Facebook Pixel Join us for AUD's Spring 2024 Open House on Thursday, April 11 Opens a new window
A photo of an exhibition
News Faculty

Hitoshi Abe and xLAB bring "Designing with Disaster" exhibition to Japan House Los Angeles

Jan 23, 2023

How can cities best manage risk and become more resilient in the face of climate change-fueled natural disasters? That question is at the heart of the global ArcDR3 research partnership, coordinated by UCLA Department of Architecture and Urban Design Professor Hitoshi Abe and the research team at xLAB. Now, ArcDR3 and xLAB have distilled three years of research and design into the publication FireCity FireLand: Towards a Regenerative Urbanism, and Abe has curated the exhibition Designing with Disaster: Stories from Seven Regenerative Cities, on view at Japan House Los Angeles from January 27 through April 4, 2023. The book and exhibition present the new paradigm of "regenerative urbanism": anticipatory urban design that prepares for inevitable disasters and creates climate-resilient environments—speculating upon new visions for cities affected by or anticipating these threats.
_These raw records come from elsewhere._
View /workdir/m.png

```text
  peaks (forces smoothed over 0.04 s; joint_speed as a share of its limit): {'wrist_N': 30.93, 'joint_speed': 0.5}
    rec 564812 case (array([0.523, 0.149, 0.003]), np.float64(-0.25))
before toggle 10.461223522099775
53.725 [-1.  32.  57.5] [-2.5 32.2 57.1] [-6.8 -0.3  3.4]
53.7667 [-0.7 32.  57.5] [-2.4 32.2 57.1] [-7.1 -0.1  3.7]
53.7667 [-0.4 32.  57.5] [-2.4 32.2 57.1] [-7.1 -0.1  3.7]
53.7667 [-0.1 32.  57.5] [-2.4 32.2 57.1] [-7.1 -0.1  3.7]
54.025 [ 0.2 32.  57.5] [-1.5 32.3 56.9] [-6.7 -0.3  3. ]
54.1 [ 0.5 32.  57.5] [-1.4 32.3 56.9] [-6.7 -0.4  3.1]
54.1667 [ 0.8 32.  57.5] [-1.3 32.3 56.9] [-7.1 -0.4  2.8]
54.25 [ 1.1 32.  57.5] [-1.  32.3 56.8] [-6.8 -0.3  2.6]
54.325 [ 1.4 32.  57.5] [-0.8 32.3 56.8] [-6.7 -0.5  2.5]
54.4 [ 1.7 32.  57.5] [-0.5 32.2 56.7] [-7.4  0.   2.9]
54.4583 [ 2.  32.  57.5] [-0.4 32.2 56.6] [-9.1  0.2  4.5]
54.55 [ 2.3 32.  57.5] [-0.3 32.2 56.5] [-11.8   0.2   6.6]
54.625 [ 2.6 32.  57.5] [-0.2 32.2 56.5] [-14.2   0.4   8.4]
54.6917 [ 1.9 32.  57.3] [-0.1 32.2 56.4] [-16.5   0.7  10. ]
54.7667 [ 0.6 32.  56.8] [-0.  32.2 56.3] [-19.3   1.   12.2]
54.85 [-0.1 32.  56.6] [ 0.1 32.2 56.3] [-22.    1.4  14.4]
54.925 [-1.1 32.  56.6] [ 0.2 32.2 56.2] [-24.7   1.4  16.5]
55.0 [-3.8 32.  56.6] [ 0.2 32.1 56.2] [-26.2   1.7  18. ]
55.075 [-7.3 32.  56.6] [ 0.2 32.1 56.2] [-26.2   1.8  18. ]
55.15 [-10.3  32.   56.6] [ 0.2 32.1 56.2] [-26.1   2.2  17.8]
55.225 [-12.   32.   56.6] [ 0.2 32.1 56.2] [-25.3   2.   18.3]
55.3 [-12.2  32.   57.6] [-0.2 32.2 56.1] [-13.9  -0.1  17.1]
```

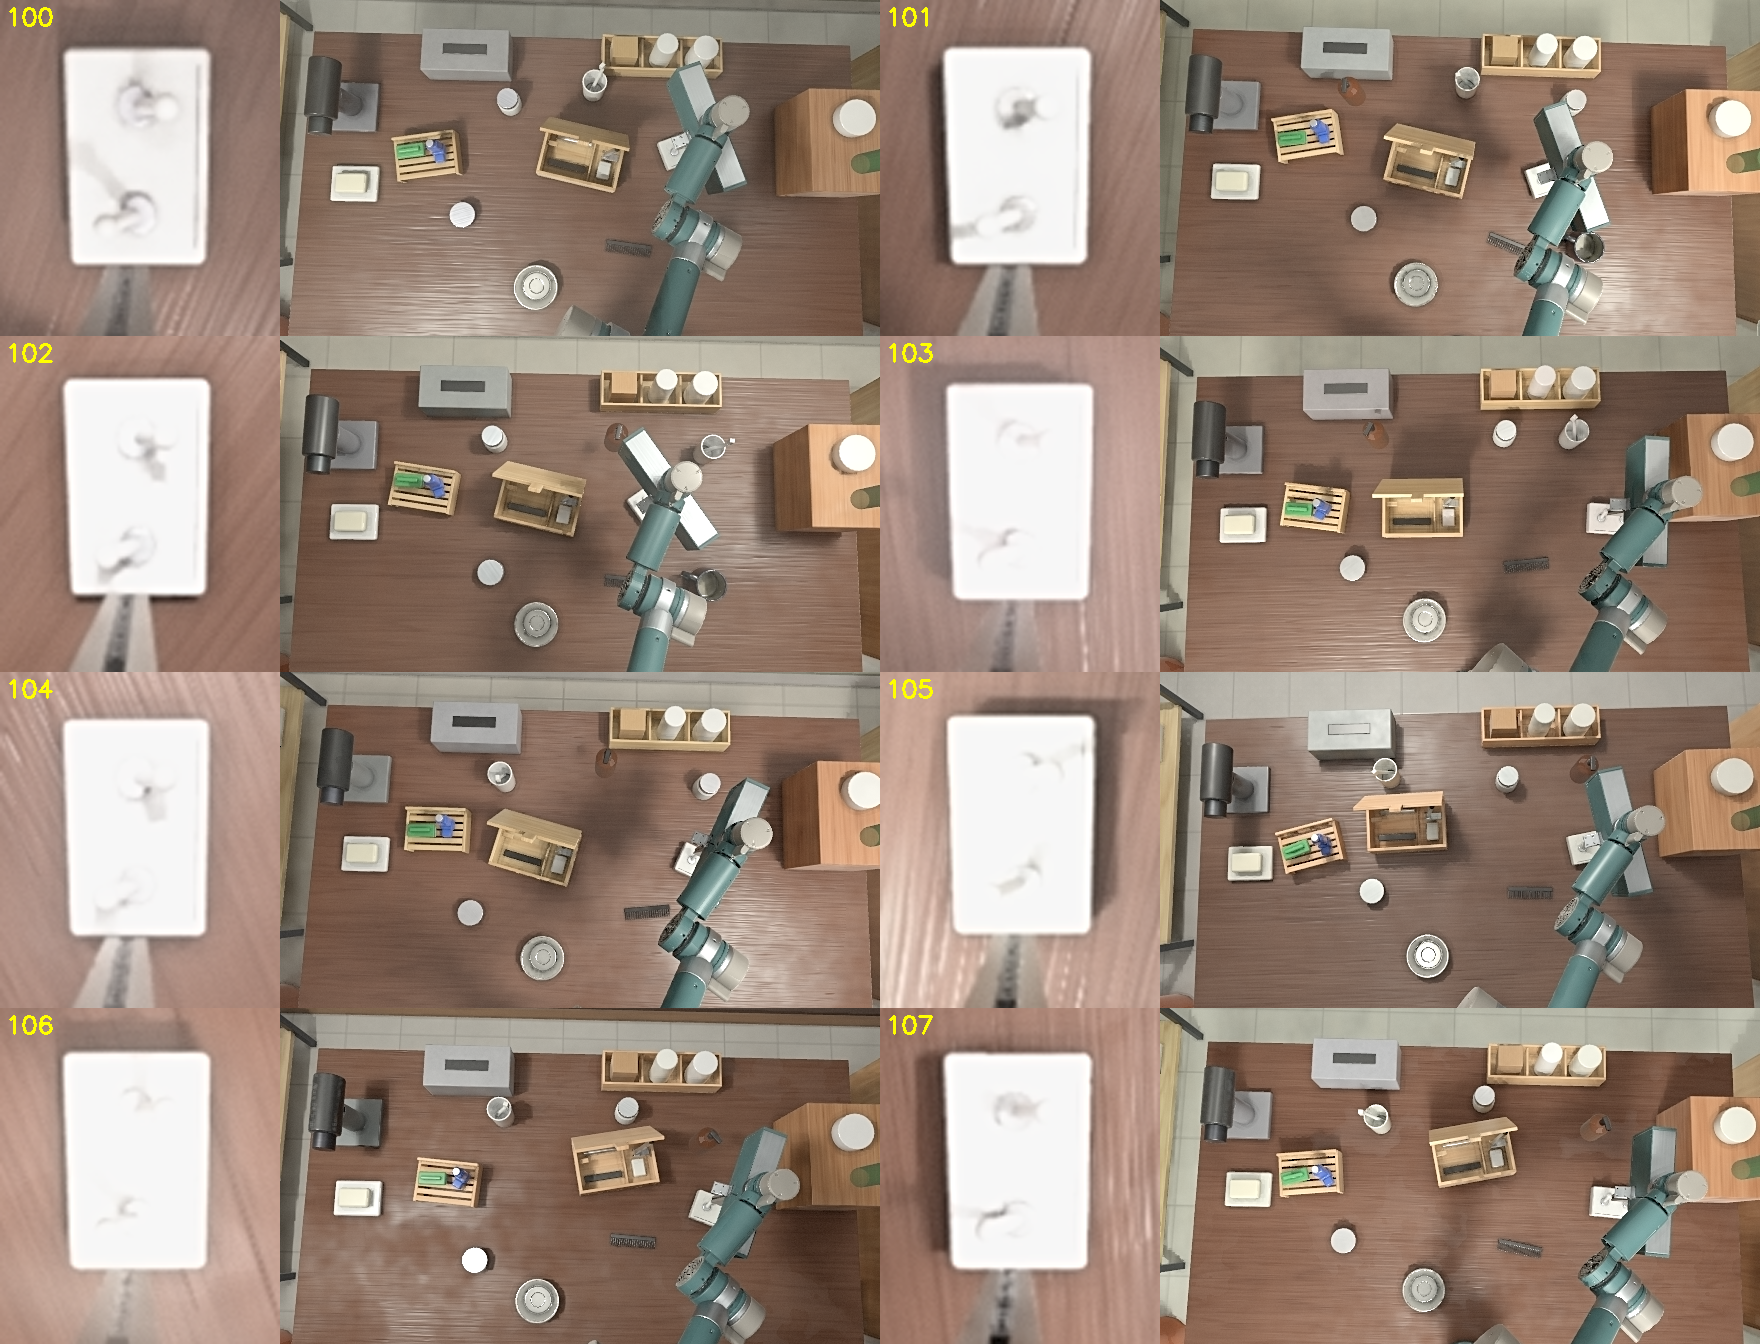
A global collaboration, ArcDR3 (Architecture and Urban Design for Disaster Risk Reduction and Resilience) aims to integrate theory, research, practice, and design, elevated by insight and case studies from around the world. FireCity FireLand and related exhibitions and symposia demonstrate the research and collaboration accomplished thus far by ArcDR3’s partners: IRIDeS at Tohoku University; Miraikan, the National Museum of Emerging Science and Innovation in Japan; and eleven universities across the Pacific Rim.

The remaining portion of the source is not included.